One of the main risks of concern to policymakers, regulators and financial compliance bodies is the inherent opacity of counterparties to a financial transaction or arrangement, who may be unknown or pseudonymous. But that’s not a flaw with DeFi so much as an issue for self-hosted digital wallets, which enable a “at your own risk” version of crypto finance while allowing an open developer community to thrive. Due to their novelty, DeFi protocols can also be powered by often untested software that may be riddled with bugs or fall prey to technological vulnerabilities.
Yet despite these challenges, the presumption of privacy and access to even basic financial services represents a healthy point of tension between emerging blockchain-based financial services and prevailing financial compliance requirements designed to protect against money laundering. money and other crimes. What if privacy and financial integrity were not trade-offs? The emergence of digital identity and authentication standards alongside blockchain-based financial services can help ensure that the continued growth of DeFi does not come at the expense of important financial security or disclosure requirements. Indeed, there is now a cottage industry in the realm of crypto financial integrity.

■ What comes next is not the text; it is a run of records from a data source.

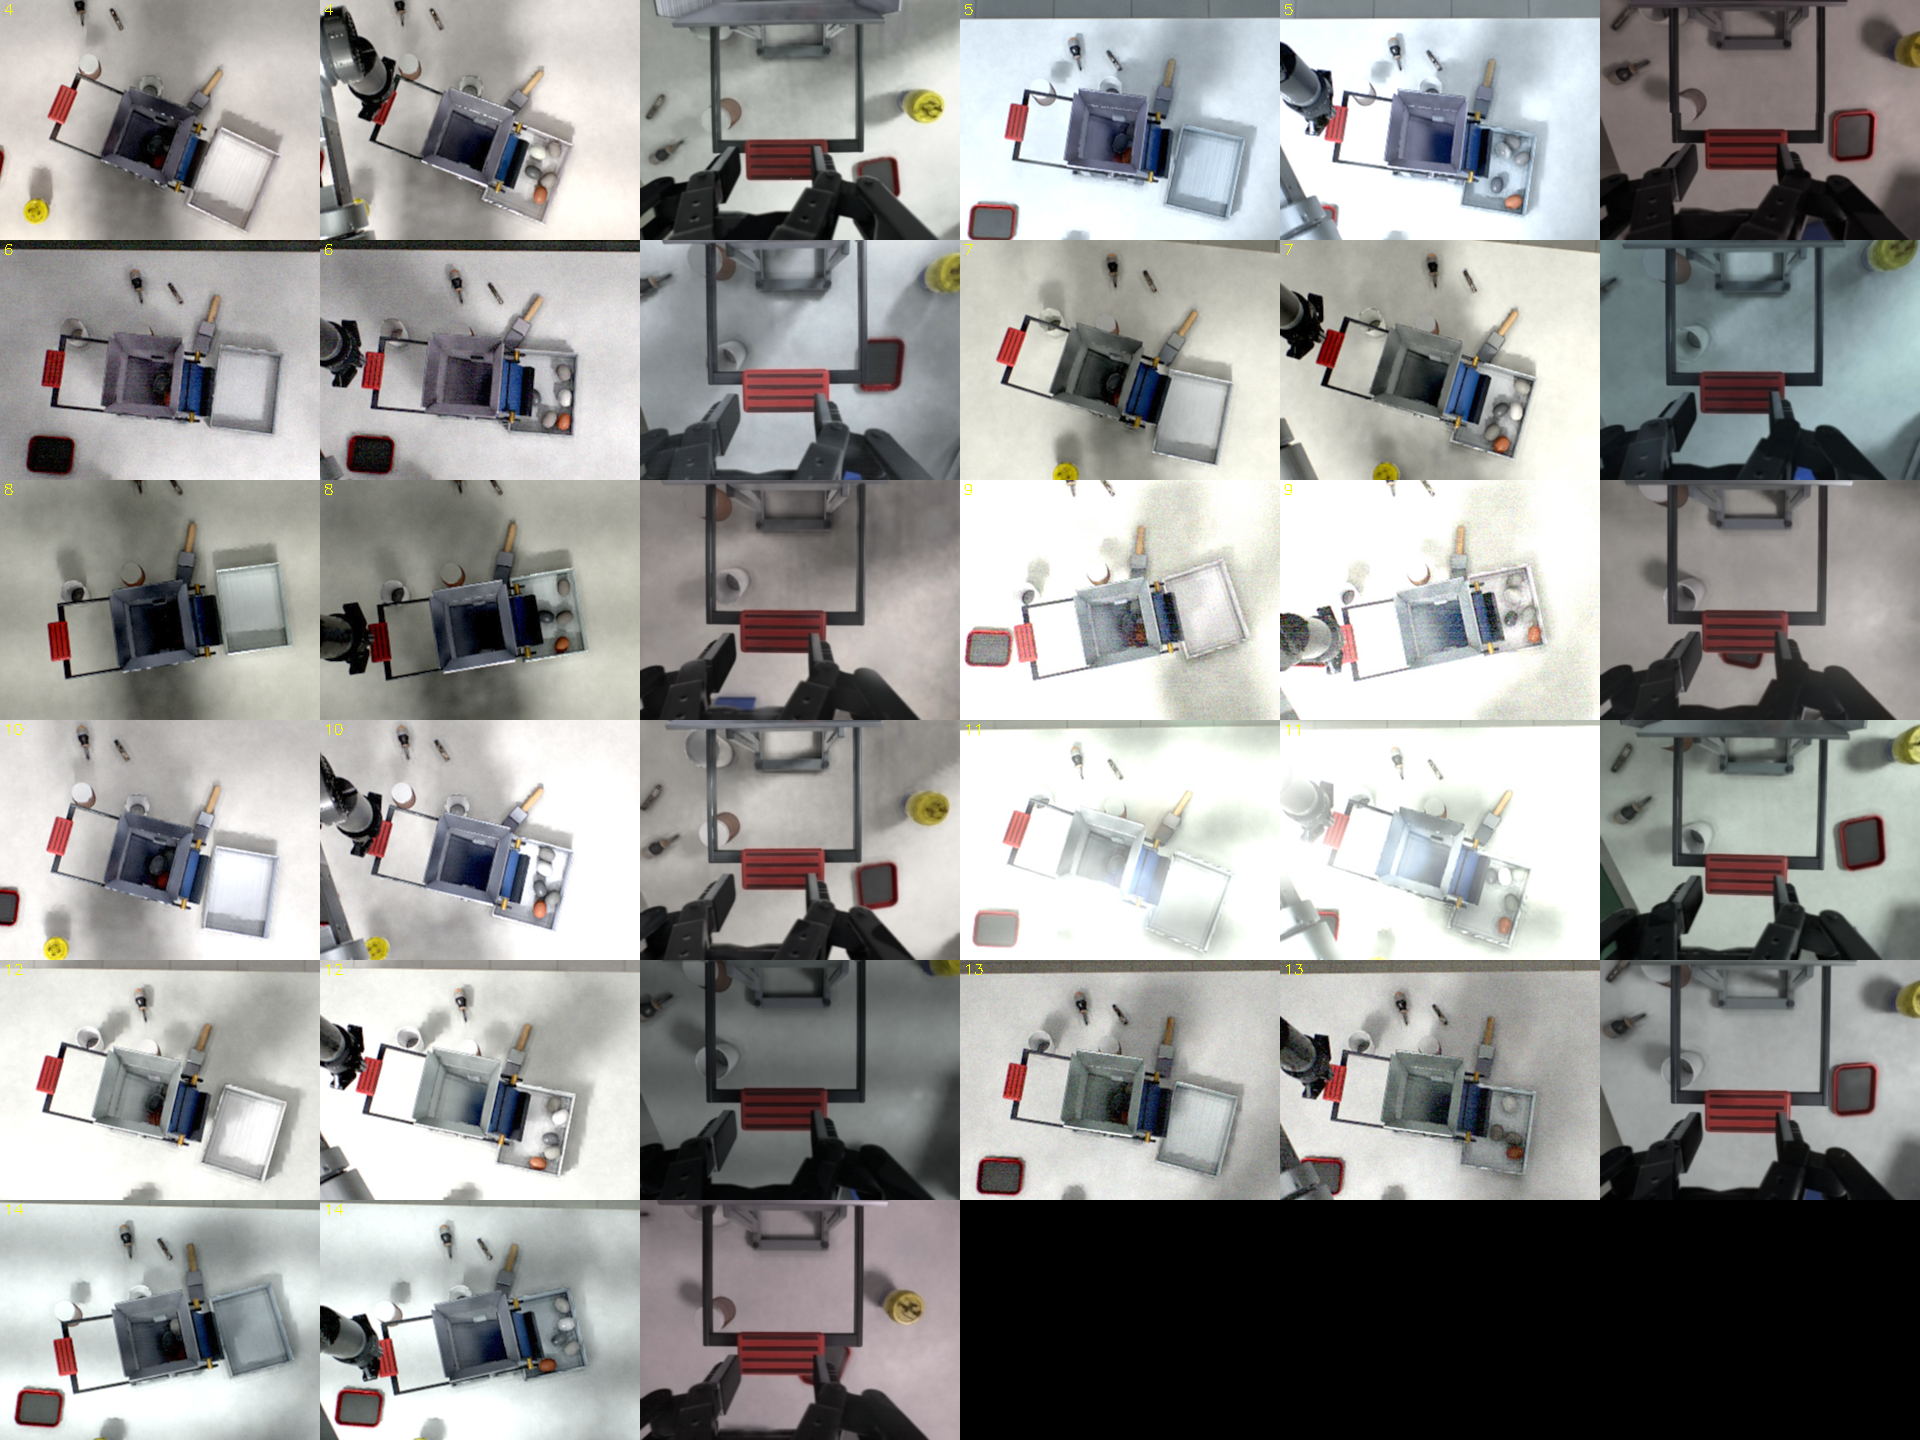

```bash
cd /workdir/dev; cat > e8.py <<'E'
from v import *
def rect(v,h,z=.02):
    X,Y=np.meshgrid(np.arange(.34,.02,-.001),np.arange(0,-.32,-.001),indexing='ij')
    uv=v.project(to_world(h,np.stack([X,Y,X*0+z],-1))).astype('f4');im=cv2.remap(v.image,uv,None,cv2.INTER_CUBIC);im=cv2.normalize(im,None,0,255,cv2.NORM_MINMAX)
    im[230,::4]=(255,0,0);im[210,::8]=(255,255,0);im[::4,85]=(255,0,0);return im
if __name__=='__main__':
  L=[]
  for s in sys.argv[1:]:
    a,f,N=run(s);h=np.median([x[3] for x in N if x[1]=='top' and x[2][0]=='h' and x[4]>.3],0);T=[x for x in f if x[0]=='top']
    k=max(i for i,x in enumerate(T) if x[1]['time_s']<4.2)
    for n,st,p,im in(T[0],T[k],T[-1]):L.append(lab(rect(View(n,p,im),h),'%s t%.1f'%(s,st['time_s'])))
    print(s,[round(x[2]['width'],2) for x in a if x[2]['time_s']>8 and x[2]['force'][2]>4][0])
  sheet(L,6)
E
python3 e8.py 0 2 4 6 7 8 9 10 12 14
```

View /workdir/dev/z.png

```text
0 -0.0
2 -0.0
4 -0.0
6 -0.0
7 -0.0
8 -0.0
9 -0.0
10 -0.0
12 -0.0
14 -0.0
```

Great businesses are building themselves in blockchain forensics and analytics, as well as tracking, tracing, and even recovering illicit money flows denominated in various cryptocurrencies. These companies, including newer ones like Solidus Laboratories– which focuses on DeFi risk reduction and harmonize market integrity standards– form a veritable “digital firefighter” if a crypto transaction or market goes wrong.
In a world where so many people are on the margins of the financial system, we should be encouraged by the art of the possible through the emergence of ever-available digital financial services. If DeFi and similar new approaches to finance really go mainstream, a person’s wealth or opportunity may no longer be determined by the zip code or country where they were born. This, in large measure, because the scale of economic mobility is no longer supported by bricks and mortar, but by bits and bytes.
Dante Disparte is chief strategy officer and head of global policy at financial services firm Circle. He is a life member of the Council on Foreign Relations and sits on the World Economic Forum’s Digital Currency Governance Consortium. Note: Circle is a partner of the GeoEconomics Center.